Paris (Lampost.co) — Upacara pembukaan (Opening Ceremony) Olimpiade 2024 di sepanjang aliran Sungai Seine depan Menara Eiffel, Paris, Prancis, pada Jumat, 26 Juli, waktu setempat, atau Sabtu dini hari, 27 Juli 2024, menuai hujatan.
Warga dunia menilai ajang multi event olah raga itu menjadi sarana promosi kaum lesbian, gay, biseksual, trans gender (LGBT) dan menyinggung suku, agama, ras, dan antargolongan (SARA).
Hal itu dengan adanya pertunjukan parodi ‘Perjamuan Terakhir’ dari sejumlah waria. Dalam segmen tersebut, terdapat seseorang yang menjadi Yesus bersama sekelompok pria berpakaian perempuan sebagai pengikutnya.
BACA JUGA: Unik, Pembukaan Olimpiade Paris Digelar di Sungai
Panitia Olimpiade melalui akun media sosial mengkonfirmasi parodi itu menggambarkan Dewa Yunani Dionysus. Namun, masyarakat dunia tetap menilai hal itu sebagai penghinaan terhadap orang Kristen.
Kritik itu turut tokoh internasional sampaikan, seperti penyiar radio Clint Russell hingga orang terkaya dunia Elon Musk. Mereka menumpahkan kekecewaannya lewat akun media sosialnya.
Elon Musk menilai salah satu segmen upacara pembukaan (opening ceremony) Olimpiade Paris 2024 itu merupakan aksi yang sangat tidak menghargai umat Kristen. Sedangkan, Russell menyebut tindakan itu sangat tidak bisa penduduk dunia terima.
“Terdapat 2,4 miliar orang kristen di dunia dan sepertinya Olimpiade ingin menegaskan kepada semuanya kalau ini tidak bisa diterima sejak awal,” kata Russell di akun X nya.
Selain itu, politikus Prancis, Marion Marechal, menilai pertunjukan itu tidak merepresentasikan masyarakat Prancis. Namun, hanya tindakan minoritas yang provokatif.
Kritikan Netizen di Upacara Pembukaan Olimpiade Paris 2024
Selain parodi yang kontroversial, Upacara pembukaan (Opening Ceremony) Olimpiade Paris 2024 juga menuai hujatan netizen karena kurang megah dari upacara-upacara sebelumnya.
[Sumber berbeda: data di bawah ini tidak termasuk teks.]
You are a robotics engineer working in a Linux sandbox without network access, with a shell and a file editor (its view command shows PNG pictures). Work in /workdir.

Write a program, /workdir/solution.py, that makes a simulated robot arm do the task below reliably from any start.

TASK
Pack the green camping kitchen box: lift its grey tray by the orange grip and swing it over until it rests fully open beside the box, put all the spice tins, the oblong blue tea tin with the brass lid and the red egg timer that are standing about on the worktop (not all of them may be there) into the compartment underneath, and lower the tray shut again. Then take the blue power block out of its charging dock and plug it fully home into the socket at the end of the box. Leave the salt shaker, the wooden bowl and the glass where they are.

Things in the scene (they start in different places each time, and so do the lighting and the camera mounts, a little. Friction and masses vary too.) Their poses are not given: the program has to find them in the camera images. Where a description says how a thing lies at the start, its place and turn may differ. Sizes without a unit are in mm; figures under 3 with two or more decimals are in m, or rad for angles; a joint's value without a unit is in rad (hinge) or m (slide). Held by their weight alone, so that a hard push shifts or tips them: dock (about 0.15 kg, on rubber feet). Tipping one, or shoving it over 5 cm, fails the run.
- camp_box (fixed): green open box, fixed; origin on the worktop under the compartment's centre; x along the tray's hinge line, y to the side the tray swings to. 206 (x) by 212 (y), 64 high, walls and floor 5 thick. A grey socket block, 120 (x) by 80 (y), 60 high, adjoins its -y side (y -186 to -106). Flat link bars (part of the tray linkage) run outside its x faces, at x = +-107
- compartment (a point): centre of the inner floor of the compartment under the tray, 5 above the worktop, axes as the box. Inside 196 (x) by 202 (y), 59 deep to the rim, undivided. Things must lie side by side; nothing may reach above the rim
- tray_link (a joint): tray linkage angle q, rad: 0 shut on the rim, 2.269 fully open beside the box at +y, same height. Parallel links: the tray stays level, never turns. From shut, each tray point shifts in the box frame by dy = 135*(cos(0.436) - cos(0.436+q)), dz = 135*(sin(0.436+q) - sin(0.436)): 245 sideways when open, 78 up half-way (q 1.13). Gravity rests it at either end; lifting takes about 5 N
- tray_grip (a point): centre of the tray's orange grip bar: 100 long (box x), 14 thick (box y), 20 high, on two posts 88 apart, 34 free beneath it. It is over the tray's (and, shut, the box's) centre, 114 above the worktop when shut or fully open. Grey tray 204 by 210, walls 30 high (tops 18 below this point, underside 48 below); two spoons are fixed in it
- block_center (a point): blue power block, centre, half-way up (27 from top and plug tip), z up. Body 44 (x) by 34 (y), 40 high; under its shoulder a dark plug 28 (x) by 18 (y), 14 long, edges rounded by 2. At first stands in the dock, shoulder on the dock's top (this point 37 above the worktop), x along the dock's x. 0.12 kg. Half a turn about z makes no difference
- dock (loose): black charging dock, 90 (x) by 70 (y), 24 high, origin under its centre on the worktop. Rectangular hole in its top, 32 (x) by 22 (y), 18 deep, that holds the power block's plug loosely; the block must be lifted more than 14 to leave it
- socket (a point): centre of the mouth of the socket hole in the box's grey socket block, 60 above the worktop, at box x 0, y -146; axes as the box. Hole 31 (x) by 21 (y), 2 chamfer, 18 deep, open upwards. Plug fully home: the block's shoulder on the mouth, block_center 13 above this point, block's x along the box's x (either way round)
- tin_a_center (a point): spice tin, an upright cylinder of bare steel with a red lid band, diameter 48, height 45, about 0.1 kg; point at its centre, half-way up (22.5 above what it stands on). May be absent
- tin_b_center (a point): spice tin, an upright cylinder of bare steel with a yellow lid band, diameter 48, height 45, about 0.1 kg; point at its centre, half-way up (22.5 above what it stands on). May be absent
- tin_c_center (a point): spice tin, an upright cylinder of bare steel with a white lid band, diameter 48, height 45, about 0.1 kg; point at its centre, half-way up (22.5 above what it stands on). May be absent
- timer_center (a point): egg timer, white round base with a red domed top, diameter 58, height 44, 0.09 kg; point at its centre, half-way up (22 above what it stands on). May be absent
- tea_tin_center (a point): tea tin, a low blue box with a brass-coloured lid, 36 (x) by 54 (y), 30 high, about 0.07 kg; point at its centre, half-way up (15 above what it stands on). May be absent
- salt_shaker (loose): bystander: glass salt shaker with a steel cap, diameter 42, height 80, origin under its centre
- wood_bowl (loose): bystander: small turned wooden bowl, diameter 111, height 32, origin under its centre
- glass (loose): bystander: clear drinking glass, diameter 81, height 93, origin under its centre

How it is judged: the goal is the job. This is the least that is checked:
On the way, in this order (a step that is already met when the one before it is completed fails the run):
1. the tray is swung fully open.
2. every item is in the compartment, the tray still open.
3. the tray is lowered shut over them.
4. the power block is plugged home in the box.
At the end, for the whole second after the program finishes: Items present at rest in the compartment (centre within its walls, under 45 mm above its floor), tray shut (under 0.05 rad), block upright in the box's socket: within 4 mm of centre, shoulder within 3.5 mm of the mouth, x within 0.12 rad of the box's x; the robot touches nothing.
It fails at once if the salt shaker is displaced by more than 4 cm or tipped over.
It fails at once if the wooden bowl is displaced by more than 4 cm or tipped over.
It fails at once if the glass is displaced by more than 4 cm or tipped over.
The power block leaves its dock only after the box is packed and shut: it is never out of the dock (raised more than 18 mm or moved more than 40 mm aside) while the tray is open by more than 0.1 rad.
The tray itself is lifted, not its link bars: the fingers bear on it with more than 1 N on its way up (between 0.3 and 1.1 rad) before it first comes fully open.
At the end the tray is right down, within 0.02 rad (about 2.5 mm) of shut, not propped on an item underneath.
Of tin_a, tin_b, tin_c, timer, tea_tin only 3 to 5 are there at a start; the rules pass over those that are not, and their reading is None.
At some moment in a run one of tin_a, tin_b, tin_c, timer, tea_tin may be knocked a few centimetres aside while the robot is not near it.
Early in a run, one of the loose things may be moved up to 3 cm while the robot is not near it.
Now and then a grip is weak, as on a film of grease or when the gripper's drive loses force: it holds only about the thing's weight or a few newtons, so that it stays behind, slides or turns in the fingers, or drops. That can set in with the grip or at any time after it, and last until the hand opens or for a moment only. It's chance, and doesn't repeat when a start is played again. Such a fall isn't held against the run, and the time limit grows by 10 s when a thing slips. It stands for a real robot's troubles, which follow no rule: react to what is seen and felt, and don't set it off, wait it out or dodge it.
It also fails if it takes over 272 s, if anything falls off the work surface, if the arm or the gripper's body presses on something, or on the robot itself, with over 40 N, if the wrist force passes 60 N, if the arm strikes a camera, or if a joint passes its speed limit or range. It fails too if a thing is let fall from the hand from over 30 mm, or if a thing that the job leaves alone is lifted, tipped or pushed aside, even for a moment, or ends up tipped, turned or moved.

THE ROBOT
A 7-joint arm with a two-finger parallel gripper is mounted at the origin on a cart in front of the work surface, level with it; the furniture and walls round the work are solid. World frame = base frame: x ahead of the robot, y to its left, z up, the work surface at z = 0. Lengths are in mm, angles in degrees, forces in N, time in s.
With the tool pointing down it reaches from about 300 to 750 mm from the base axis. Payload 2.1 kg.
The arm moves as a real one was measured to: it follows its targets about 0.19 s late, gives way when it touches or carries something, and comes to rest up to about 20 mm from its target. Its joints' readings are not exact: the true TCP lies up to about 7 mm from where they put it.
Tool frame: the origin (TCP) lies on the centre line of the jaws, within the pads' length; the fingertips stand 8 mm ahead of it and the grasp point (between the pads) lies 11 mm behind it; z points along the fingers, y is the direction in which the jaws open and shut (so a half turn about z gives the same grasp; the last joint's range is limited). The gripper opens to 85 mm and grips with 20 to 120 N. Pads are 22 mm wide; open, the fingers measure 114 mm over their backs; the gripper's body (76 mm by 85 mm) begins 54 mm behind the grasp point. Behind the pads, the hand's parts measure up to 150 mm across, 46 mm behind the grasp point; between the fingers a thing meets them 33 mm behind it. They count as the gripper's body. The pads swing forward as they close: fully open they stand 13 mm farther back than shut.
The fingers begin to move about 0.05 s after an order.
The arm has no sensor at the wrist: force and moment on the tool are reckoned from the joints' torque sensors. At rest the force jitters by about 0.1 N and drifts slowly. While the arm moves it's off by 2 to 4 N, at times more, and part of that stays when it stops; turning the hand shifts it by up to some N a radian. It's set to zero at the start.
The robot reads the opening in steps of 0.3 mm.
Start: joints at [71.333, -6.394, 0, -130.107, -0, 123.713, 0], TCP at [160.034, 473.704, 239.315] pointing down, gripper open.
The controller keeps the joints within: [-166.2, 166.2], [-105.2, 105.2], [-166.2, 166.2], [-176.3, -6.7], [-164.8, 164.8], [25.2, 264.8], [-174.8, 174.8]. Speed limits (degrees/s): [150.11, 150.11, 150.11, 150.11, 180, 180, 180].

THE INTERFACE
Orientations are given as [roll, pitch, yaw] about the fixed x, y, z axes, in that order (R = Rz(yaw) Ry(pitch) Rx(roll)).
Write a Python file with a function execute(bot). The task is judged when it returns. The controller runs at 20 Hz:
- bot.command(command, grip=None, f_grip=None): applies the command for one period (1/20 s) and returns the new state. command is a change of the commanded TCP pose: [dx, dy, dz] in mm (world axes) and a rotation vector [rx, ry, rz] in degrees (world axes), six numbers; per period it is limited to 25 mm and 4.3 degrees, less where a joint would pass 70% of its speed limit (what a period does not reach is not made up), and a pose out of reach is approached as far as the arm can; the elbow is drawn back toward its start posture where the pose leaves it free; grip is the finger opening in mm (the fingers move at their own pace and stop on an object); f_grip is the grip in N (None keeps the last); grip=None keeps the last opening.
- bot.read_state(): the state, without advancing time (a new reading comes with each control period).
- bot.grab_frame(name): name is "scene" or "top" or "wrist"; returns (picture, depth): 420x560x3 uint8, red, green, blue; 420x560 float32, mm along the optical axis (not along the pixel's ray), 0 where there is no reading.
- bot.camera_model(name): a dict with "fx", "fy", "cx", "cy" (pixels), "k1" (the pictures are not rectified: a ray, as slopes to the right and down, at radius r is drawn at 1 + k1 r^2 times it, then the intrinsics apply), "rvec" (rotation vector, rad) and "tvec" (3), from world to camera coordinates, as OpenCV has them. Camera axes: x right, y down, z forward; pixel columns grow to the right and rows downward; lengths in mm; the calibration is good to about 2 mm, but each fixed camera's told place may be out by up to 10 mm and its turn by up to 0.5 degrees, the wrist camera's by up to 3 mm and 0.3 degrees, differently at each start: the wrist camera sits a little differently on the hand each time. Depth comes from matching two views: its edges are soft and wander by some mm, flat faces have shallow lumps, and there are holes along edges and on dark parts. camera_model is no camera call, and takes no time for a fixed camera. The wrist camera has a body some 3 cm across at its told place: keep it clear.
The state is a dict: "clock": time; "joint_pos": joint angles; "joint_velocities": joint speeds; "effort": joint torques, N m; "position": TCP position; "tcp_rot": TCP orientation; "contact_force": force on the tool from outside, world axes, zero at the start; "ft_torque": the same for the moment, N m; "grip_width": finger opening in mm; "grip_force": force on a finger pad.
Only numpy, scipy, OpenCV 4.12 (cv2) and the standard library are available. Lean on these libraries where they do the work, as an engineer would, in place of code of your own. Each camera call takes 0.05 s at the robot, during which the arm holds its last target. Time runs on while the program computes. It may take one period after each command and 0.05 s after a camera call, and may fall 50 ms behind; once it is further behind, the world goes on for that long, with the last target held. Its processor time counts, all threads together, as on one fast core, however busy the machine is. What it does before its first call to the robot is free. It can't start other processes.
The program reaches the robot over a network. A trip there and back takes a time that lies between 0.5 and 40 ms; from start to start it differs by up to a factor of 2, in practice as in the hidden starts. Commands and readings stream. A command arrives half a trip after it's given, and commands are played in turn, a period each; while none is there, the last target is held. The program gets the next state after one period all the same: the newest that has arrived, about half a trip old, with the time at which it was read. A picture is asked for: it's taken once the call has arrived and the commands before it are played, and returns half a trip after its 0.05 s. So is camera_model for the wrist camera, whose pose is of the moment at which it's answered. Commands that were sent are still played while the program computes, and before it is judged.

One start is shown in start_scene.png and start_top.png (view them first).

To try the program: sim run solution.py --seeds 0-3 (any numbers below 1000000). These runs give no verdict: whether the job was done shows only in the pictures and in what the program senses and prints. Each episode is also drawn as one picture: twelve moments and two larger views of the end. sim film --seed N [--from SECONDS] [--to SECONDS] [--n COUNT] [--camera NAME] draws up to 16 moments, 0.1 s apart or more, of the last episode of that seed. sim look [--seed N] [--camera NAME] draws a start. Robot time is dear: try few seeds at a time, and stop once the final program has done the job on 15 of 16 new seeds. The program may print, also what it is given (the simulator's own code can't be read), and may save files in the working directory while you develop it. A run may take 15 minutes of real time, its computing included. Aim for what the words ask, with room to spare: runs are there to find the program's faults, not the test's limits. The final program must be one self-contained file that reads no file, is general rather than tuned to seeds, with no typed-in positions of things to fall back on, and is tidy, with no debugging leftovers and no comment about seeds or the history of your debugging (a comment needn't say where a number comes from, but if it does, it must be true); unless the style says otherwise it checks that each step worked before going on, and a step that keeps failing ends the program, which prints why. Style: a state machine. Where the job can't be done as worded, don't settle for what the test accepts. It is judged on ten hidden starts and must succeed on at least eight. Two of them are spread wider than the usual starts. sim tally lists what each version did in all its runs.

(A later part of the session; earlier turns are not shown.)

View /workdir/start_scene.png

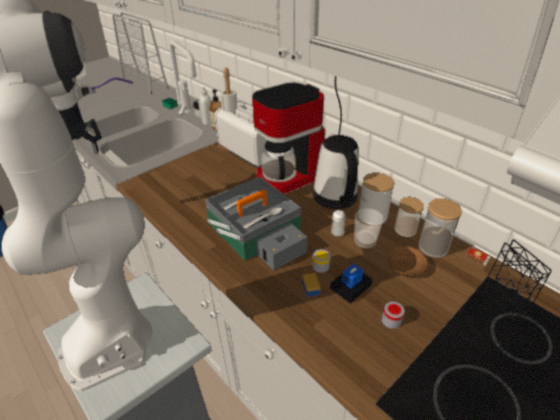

Padahal, Pemerintah Prancis menggelontorkan anggaran hingga 1,4 miliar euro atau Rp24,6 triliun hanya untuk membersihkan Sungai Seine.
Meski begitu konsep acara yang berlangsung di luar stadion menjadikan Olimpiade 2024 yang pertama dengan pembukaan di luar stadion.
Sekaligus pertunjukkan yang mungkin tidak dapat semua negara lakukan. Sebab, adanya ikon dari Prancis tersebut, yaitu Sungai Seine dan Menara Eiffel.
Selain itu, upacara itu juga menarik respons positif, khususnya dari penampilan band metal Gojira dan diva Amerika Serikat, Celine Dion.
Di samping tokoh dunia, kritikan juga mengalir dari ribuan netizen dalam akun Instagram Olympics. Mereka menilai upacara pembukaan Olimpiade Paris 2024 sebagai pemaksaan bentuk promosi nilai-nilai demokrasi Eropa.
Di antaranya dari @therobbyortiz yang mengkritik keras dengan menuliskan: Olimpiade memiliki arti untuk damai dan inklusif. Mengolok-olok kekristenan sesuatu yang mengerikan. Tampilan tema dewa yang memalukan, menghancurkan apa yang seharusnya menjadi acara ramah keluarga.
“Upacara pembukaan yang menjijikkan,” kata @pinck.rose835
“Upacara paling memalukan yang pernah,” tulis @nicole_dal_sasso
“Aku tidak percaya Paris gagal seburuk ini para acara pembukaan. Begitu banyak kesempatan untuk membuatnya luar biasa,” komentar @sarahstyledhome.